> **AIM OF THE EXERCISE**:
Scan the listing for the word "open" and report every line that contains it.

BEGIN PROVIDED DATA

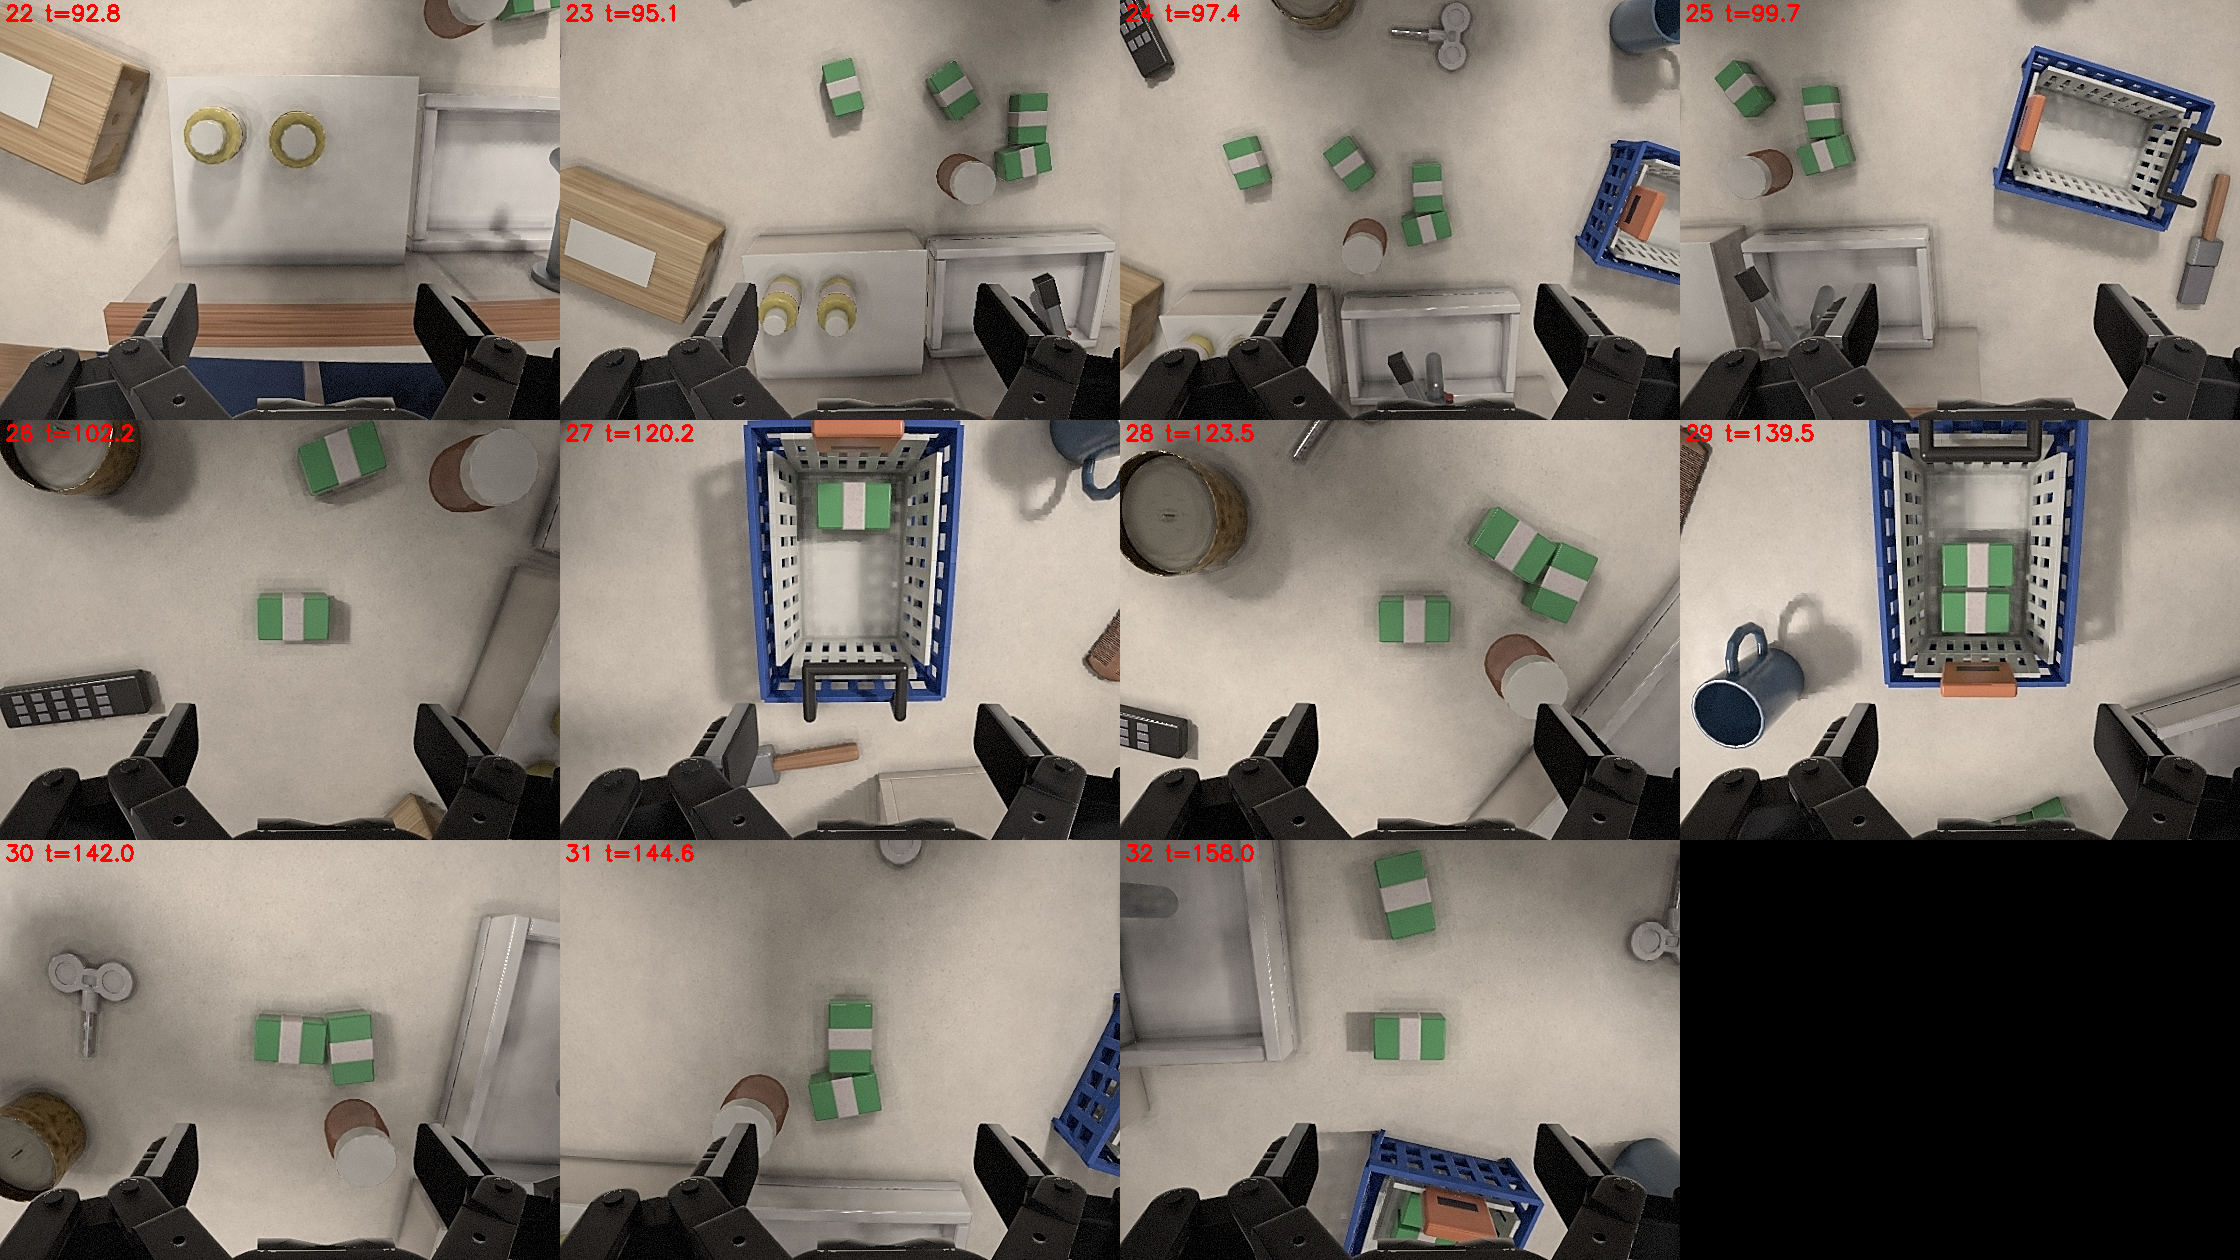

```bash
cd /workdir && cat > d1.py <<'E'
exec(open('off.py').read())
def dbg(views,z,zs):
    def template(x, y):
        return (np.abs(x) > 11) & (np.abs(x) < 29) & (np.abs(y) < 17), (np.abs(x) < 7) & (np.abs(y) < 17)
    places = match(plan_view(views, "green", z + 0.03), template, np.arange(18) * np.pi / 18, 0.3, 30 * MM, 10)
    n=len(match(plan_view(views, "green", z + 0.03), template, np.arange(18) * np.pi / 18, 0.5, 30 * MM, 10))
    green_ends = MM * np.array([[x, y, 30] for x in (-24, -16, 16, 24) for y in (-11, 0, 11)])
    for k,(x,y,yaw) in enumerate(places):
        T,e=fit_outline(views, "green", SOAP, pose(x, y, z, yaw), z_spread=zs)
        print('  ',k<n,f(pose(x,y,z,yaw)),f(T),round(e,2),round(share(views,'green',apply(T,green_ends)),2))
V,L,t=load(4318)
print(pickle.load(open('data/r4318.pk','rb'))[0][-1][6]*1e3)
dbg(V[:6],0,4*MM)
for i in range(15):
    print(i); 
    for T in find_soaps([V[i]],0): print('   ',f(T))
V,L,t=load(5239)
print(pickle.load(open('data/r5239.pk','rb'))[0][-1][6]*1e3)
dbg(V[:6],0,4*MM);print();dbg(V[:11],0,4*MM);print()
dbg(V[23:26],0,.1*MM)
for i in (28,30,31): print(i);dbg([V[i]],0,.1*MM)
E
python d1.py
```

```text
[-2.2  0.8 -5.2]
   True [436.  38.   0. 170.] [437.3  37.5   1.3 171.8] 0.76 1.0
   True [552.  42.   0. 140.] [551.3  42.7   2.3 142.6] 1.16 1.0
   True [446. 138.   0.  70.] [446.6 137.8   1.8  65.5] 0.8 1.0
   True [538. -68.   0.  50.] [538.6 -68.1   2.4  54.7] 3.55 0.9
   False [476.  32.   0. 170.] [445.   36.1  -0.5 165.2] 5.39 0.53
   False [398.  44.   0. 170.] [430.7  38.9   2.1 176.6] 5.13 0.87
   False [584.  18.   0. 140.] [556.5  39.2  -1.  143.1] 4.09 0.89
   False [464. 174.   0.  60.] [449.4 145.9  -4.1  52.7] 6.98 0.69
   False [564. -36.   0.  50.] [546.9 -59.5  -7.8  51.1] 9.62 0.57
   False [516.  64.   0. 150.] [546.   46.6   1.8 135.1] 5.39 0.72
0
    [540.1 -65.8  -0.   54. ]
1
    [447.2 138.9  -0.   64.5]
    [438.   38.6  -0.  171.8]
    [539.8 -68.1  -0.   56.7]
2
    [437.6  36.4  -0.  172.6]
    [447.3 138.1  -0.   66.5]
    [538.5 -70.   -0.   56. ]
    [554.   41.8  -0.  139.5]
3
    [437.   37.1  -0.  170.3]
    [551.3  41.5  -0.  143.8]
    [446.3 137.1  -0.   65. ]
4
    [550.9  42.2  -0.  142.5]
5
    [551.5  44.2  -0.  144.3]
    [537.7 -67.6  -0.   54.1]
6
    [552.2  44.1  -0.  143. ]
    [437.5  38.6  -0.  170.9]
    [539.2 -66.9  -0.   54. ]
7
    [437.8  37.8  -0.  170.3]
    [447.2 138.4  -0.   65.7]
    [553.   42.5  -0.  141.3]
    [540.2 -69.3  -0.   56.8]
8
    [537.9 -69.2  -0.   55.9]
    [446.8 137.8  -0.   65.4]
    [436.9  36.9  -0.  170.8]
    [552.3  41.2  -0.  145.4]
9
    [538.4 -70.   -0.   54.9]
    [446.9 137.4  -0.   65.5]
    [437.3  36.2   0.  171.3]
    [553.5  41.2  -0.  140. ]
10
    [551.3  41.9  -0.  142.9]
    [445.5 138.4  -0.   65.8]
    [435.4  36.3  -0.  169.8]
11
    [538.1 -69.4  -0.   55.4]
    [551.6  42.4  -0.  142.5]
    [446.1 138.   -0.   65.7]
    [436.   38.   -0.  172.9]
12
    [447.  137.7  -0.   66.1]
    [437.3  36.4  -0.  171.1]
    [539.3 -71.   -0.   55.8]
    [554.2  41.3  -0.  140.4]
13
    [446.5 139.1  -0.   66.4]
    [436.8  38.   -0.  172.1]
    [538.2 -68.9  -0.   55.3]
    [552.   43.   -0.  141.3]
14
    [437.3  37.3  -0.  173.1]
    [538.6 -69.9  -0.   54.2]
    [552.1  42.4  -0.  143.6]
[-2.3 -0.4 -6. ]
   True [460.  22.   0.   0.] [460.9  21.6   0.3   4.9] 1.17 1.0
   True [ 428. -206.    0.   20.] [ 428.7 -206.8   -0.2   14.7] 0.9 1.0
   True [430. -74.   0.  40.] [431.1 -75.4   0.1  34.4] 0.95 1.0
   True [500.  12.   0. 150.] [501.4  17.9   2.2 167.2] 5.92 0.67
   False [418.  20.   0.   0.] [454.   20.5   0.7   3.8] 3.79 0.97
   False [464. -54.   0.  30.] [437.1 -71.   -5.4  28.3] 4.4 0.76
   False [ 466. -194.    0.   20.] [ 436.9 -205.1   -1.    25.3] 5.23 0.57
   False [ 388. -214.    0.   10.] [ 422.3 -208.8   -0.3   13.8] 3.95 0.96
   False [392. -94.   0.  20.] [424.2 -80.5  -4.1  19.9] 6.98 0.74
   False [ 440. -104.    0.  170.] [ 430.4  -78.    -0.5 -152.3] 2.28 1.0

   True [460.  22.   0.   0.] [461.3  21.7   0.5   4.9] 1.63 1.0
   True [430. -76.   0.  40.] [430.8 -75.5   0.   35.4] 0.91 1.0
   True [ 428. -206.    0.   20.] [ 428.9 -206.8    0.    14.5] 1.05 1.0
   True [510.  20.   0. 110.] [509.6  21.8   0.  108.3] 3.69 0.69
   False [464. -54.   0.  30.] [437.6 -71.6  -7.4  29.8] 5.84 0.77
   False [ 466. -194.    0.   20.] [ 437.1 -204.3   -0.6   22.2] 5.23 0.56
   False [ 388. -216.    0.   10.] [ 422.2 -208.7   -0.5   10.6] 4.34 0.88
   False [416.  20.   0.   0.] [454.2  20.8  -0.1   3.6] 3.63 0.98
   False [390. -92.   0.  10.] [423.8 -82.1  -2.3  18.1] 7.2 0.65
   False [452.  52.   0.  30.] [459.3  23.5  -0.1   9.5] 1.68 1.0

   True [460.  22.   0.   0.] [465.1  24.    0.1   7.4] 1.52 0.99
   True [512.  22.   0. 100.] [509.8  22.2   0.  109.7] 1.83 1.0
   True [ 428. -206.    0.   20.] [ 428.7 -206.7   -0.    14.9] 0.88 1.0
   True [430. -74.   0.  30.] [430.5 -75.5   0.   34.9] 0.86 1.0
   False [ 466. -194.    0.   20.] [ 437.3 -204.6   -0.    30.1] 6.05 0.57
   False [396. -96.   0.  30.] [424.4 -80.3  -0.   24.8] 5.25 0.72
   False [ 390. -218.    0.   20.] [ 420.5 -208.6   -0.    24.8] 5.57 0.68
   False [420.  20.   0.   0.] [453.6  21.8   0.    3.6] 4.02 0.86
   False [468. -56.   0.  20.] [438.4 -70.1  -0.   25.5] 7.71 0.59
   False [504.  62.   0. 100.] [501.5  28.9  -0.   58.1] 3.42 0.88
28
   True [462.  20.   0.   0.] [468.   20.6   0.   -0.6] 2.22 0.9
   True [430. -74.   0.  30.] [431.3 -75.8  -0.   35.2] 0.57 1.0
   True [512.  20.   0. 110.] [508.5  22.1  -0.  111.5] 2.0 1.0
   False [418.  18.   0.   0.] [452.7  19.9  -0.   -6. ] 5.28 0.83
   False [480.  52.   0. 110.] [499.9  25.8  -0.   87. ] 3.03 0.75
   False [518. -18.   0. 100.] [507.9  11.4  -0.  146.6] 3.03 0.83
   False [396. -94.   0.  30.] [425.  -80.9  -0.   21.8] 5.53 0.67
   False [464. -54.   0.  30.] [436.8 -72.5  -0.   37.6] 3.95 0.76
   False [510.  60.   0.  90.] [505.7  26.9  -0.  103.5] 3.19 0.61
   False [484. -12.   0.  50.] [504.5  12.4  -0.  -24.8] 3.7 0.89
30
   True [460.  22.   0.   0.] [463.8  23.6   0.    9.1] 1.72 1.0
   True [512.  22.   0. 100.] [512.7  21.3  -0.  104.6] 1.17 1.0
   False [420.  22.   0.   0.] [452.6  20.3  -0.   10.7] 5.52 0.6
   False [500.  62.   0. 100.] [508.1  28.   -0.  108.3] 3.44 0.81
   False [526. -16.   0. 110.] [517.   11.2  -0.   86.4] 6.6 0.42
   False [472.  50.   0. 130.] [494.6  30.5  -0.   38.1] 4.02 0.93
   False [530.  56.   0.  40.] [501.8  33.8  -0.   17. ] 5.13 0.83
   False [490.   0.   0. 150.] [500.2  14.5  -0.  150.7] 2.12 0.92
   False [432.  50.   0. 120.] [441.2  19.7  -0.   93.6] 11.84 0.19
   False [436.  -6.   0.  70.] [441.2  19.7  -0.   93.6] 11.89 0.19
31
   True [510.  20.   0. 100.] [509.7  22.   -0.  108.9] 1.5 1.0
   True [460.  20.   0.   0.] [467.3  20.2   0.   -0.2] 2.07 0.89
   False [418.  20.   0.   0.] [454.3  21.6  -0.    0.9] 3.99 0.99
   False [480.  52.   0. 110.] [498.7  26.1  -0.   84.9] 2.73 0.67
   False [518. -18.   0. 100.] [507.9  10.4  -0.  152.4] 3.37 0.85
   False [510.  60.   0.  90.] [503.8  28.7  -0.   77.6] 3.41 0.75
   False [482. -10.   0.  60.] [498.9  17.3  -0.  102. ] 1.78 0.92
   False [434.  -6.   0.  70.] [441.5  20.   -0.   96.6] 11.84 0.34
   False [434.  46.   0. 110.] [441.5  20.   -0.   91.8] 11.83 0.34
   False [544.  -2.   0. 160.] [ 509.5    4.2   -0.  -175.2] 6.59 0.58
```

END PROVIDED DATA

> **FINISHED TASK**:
exec(open('off.py').read())
print(pickle.load(open('data/r4318.pk','rb'))[0][-1][6]*1e3)
print(pickle.load(open('data/r5239.pk','rb'))[0][-1][6]*1e3)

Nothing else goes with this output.